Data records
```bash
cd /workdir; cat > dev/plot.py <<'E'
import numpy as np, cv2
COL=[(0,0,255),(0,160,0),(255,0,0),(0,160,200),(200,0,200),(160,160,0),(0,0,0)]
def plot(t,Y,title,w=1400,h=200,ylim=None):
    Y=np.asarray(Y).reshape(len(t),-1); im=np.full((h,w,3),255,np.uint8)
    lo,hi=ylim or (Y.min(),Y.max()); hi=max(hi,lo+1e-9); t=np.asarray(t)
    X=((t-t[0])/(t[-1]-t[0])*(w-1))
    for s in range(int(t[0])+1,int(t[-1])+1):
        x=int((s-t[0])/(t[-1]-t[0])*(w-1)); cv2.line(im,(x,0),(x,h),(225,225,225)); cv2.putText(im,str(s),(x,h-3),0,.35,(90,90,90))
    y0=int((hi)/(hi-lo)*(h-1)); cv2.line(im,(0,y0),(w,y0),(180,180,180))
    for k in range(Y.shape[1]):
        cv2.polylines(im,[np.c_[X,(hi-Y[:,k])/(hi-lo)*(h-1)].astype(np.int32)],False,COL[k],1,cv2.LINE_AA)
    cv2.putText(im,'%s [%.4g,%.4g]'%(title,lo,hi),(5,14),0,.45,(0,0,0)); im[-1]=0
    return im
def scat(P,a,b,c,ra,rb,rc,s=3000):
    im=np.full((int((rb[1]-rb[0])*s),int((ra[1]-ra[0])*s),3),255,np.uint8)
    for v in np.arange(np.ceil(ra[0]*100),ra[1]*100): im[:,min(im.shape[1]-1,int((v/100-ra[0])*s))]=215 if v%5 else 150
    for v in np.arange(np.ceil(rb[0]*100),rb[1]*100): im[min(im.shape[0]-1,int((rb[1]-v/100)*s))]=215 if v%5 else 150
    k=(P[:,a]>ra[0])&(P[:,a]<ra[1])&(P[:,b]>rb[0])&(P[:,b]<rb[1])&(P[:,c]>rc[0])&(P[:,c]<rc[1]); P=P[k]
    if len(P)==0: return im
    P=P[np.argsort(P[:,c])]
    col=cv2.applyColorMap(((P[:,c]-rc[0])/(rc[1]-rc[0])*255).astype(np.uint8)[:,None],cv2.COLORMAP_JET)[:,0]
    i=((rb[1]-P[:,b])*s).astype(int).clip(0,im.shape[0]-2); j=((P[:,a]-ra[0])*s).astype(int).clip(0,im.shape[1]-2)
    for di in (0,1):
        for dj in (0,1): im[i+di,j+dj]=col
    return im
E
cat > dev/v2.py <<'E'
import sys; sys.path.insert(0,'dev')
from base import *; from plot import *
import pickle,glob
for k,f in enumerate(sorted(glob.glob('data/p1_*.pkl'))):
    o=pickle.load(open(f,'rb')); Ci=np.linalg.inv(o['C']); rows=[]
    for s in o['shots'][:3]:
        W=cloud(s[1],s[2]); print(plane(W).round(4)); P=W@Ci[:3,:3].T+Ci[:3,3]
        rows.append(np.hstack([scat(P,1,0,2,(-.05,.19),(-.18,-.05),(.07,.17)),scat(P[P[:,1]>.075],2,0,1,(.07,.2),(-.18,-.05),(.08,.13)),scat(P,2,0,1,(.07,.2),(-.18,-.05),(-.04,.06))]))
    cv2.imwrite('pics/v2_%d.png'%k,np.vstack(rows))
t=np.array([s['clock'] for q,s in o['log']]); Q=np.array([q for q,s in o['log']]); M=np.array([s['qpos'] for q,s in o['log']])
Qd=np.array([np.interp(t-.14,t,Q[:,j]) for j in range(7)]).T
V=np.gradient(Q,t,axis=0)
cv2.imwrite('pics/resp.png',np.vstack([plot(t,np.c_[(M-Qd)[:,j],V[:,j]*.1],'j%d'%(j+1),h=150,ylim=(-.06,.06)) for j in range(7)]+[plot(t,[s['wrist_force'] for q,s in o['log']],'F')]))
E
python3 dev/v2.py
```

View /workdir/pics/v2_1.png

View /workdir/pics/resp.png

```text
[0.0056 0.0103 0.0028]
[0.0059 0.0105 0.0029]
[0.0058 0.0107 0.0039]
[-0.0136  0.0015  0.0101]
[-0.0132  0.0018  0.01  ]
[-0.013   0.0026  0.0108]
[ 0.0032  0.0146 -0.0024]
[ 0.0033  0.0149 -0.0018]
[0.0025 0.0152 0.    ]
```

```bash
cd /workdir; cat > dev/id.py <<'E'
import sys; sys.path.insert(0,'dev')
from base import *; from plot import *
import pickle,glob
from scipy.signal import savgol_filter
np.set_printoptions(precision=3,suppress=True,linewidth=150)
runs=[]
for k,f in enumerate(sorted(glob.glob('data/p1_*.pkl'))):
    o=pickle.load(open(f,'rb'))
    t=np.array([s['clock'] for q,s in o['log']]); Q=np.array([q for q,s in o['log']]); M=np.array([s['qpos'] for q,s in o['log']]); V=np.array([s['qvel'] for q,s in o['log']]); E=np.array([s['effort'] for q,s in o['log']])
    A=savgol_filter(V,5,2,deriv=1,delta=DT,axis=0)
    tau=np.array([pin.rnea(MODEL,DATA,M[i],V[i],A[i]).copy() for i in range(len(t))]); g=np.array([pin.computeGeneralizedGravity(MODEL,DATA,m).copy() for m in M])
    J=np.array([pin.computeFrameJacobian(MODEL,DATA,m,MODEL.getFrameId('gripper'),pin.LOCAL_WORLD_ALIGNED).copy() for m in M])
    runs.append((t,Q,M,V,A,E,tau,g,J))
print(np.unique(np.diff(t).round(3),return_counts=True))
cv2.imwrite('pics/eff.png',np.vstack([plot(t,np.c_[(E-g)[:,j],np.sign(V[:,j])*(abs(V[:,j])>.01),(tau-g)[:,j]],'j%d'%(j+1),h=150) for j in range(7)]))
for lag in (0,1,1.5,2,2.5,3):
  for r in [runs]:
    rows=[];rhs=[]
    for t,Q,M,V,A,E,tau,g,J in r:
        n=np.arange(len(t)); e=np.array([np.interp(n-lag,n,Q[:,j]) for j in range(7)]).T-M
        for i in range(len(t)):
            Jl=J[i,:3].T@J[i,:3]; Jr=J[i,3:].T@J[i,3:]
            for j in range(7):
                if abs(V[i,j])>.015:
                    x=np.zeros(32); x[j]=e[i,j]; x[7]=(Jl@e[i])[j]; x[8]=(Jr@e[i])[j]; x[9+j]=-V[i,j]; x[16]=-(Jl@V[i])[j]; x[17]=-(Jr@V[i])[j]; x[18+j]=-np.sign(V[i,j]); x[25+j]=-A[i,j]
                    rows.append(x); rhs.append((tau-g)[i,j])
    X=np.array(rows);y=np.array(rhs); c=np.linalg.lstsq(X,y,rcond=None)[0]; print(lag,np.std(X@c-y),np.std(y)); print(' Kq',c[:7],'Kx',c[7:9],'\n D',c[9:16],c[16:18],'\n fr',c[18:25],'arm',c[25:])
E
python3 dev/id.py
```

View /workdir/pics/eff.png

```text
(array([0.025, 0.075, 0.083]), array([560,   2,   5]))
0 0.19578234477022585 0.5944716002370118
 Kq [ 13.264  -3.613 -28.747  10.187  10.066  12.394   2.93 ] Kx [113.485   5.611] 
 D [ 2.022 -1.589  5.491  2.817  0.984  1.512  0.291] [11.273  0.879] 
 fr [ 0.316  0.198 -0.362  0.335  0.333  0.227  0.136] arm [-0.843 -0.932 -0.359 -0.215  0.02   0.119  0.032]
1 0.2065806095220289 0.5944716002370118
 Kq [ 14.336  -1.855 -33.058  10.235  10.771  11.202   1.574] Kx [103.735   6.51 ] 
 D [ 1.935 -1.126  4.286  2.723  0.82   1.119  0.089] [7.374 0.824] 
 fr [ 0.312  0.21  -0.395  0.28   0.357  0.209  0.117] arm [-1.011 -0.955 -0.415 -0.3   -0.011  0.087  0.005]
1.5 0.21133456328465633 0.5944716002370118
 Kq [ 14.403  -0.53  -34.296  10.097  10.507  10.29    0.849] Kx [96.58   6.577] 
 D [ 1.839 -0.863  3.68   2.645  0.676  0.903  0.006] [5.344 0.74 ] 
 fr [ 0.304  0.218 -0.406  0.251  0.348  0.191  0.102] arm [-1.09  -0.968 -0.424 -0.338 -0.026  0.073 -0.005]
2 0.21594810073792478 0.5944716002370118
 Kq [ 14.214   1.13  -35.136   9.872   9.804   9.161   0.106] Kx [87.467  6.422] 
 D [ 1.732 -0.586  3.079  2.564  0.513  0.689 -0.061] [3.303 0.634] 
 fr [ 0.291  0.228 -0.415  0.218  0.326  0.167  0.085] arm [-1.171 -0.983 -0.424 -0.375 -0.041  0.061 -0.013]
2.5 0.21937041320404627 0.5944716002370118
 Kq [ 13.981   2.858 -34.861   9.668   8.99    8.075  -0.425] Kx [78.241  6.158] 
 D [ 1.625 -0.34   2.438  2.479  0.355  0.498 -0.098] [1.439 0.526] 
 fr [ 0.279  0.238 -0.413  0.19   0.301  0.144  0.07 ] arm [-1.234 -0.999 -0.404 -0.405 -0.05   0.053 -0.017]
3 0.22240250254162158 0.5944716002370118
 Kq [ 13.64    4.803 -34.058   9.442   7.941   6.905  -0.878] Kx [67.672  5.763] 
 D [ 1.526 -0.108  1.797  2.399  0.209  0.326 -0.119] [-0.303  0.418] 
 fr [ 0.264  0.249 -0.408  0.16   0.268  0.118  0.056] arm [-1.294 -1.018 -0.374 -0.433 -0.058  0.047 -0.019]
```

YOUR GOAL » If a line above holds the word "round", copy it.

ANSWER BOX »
        W=cloud(s[1],s[2]); print(plane(W).round(4)); P=W@Ci[:3,:3].T+Ci[:3,3]
print(np.unique(np.diff(t).round(3),return_counts=True))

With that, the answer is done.